We had Lily’s first parent-teacher conference a couple weeks ago. Lily really likes school and her teacher, Ms. Mary, and so do we. After discussing her progress, her art, her daily routine, and so on, Ms. Mary asked us if we had any questions. We asked about who she plays with the most and a couple other things. Then one of us, maybe me, asked about whether she has any kind of attitude in the classroom.
Ms. Mary cocked her head slightly; she looked confused. “What do you mean?”
“Bossy”, said Jane. “Yeah,” said Linus.
“And kind of stuck up sometimes, too”, I said.
Ms. Mary put her hand to her chest and recoiled slightly. She began shaking her head slowly as she glanced from us to Lily, who despite still only being in the 10th percentile in height and weight for her age somehow now seemed even smaller and harmless. She smiled innocently gazed down at the table, elbows planted on the table and chin in hands.
“Oh, no”, said Ms. Mary. “Lily’s very respectful in our classroom. I’ve never had any kind of attitude problems with her.”
Which is great. Really, it is great. But that’s not the girl we live with these days. The girl we live with does everything she can to be bigger than life, despite her size. Her natural desire for attention, which is perfectly justifiable on any kid’s part, manifests itself in several ways and one of those ways is her refined sense of snark. She can really bring the snark, especially when coupled with a natural talent and inclination for taunting, which is always such an attractive trait in a child. She is an unabashed bad winner, a predictable front runner, and a cheater as well.
And that’s fine. She’s five, and she has to compete with a nine year-old brother. And so she does compete…constantly. Who got inside the door first? Lily, that’s who. Who saw that sign over there first? Lily did. “Race you to the car Linus…I win.”

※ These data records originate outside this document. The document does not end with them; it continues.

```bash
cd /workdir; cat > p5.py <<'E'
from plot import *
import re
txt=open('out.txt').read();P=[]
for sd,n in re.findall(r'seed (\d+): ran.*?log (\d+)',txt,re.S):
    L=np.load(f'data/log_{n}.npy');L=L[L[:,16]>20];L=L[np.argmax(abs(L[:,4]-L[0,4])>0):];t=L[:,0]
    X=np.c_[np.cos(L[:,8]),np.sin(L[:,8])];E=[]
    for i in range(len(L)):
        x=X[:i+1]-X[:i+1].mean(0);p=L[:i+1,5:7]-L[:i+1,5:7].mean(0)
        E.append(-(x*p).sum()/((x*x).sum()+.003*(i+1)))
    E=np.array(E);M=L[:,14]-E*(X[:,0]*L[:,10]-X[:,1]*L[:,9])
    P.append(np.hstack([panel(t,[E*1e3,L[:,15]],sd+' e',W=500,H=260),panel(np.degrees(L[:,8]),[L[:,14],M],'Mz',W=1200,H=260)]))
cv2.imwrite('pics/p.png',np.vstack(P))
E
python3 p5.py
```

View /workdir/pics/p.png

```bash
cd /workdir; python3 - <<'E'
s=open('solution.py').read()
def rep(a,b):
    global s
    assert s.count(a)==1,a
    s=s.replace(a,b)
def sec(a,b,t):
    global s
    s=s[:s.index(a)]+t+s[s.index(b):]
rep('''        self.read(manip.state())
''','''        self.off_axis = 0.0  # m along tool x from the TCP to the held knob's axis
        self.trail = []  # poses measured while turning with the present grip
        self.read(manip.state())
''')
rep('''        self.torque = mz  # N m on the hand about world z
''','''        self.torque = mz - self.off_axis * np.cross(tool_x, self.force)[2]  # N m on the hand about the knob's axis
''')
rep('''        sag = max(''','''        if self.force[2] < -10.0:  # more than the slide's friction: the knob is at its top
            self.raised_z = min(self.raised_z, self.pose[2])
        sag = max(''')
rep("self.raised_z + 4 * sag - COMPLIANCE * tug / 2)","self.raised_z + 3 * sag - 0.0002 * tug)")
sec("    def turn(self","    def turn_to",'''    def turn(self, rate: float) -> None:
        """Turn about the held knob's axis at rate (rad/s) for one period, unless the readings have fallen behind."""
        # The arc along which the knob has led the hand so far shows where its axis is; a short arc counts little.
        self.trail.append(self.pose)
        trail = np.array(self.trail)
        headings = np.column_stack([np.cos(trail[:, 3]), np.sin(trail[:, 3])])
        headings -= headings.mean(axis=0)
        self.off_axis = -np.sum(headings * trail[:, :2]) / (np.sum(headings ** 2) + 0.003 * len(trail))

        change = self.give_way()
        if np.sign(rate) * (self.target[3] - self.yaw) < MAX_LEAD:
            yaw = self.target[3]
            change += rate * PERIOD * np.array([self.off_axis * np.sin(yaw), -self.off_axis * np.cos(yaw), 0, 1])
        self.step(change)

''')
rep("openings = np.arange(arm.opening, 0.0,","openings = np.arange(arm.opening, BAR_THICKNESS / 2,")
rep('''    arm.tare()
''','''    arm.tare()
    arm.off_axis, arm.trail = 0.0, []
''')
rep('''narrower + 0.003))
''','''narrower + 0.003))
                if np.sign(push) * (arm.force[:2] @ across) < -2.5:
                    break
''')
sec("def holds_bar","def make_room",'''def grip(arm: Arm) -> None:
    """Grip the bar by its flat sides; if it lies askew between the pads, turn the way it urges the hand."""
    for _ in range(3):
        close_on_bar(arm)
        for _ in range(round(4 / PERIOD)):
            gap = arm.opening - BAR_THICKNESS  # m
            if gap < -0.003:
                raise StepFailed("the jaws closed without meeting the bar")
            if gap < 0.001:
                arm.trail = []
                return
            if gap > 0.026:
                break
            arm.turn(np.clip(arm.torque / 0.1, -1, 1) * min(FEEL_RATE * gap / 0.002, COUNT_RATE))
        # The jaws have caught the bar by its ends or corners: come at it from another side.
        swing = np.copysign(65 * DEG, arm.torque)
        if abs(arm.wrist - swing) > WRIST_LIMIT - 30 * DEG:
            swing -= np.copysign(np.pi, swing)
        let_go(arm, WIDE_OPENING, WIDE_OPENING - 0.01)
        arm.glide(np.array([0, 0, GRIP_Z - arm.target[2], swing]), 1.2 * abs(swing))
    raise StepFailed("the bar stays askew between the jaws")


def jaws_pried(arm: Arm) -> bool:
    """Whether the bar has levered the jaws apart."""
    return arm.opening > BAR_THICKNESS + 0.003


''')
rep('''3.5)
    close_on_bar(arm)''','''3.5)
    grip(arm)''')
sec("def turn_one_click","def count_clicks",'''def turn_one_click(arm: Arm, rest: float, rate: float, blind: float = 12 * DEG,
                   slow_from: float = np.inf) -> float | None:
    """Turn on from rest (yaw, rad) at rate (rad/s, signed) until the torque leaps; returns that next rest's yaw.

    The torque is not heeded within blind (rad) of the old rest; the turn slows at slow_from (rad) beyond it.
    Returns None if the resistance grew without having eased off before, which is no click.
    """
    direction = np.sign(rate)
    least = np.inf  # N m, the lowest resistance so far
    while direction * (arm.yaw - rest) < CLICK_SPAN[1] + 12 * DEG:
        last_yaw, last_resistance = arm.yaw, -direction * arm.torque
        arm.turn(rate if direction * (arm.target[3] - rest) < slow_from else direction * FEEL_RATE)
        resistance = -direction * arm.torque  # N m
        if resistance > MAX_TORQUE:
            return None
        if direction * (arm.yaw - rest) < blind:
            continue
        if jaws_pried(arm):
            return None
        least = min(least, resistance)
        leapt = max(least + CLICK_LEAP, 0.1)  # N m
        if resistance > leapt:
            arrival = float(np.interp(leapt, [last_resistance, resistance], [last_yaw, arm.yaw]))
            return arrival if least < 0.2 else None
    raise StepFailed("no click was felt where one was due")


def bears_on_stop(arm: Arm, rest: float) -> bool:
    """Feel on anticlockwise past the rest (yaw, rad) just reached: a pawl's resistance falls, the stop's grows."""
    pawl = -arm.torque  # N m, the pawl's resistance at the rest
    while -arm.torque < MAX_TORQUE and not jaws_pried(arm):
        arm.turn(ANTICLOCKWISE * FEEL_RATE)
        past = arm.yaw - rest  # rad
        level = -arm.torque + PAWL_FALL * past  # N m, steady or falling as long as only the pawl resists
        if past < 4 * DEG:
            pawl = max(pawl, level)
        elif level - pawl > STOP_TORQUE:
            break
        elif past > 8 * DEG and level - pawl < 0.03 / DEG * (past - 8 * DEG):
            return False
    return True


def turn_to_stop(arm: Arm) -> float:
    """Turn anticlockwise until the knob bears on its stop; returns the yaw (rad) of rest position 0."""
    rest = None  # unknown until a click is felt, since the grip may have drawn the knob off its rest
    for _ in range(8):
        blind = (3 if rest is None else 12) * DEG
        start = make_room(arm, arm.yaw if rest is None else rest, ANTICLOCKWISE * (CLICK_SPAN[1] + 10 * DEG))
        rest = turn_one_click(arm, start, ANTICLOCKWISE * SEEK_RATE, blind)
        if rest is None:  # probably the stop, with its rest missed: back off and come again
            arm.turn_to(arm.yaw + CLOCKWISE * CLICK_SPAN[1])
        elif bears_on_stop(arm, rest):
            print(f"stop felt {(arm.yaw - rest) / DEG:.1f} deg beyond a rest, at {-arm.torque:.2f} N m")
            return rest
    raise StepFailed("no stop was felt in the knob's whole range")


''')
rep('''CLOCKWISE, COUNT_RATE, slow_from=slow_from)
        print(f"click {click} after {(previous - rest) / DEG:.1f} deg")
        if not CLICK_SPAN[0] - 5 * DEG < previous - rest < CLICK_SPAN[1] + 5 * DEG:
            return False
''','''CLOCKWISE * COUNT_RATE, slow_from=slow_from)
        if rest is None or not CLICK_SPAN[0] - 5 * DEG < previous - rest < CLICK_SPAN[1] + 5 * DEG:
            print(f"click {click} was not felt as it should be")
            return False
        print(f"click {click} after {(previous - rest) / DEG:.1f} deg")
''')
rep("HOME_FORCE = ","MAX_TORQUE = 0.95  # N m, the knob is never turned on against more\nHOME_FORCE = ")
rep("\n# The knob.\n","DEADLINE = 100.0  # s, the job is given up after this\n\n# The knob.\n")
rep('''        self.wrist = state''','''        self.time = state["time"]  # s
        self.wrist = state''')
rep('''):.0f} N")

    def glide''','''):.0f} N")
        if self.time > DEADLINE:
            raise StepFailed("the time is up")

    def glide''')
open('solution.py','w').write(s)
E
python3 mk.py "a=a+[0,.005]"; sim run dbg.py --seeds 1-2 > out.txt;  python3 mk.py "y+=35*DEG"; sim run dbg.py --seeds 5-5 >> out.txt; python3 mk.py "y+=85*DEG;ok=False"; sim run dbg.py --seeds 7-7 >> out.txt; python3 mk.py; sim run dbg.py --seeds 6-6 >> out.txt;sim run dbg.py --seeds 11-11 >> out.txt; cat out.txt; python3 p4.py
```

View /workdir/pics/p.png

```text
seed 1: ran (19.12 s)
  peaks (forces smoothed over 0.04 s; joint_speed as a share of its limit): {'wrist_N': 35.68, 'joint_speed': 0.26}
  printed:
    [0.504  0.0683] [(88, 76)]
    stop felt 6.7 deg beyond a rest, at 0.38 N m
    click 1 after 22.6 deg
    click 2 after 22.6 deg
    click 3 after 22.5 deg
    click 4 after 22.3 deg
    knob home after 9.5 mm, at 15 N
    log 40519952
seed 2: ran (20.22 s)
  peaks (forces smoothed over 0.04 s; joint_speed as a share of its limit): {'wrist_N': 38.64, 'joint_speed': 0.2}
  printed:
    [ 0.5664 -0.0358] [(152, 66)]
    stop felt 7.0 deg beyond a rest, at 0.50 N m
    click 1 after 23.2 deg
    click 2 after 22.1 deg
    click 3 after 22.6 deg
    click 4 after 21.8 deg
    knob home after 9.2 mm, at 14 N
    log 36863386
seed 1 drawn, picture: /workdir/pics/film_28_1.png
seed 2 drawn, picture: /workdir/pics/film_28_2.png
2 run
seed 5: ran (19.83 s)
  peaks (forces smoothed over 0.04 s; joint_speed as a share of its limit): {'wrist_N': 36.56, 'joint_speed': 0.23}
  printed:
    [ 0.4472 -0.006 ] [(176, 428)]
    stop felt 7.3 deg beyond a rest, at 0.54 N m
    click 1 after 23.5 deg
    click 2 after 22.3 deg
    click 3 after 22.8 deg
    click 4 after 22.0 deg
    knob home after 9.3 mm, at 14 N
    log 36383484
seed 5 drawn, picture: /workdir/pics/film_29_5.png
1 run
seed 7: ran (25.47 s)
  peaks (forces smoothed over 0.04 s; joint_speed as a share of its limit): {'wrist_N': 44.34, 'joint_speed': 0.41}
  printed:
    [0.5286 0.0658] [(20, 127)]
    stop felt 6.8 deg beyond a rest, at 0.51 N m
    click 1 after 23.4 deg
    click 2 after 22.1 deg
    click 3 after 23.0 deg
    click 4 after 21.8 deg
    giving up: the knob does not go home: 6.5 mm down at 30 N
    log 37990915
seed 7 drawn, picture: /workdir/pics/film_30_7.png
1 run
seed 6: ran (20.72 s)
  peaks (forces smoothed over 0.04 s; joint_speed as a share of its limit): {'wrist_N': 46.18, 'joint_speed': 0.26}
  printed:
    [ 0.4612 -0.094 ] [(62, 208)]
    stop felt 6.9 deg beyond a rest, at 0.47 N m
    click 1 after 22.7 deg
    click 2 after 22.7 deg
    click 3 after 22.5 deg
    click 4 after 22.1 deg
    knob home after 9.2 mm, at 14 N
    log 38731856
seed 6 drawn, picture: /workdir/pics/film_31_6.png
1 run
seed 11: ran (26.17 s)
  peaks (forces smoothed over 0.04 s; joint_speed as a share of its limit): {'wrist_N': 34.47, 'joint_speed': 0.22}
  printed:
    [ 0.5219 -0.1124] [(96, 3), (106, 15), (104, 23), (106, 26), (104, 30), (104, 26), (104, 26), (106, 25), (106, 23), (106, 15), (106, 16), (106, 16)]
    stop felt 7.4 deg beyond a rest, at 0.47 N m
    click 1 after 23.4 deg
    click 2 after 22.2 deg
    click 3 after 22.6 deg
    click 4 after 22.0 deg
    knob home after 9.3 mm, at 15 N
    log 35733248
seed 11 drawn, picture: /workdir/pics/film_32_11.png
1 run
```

“I WASN’T EVEN RACING YOU, LILY!”
“You can’t just say you’re racing and that you’re the winner!”
Linus can’t overlook this. Or, he can overlook it the first three times in a day. But that only gets him to dinner most days.
At the end of the conference, Linus, Jane and I all made eye contact. It was clear Lily had won over Ms. Mary, who likely thought Lily was perfect, and Linus, Jane and I sassypants-baiters.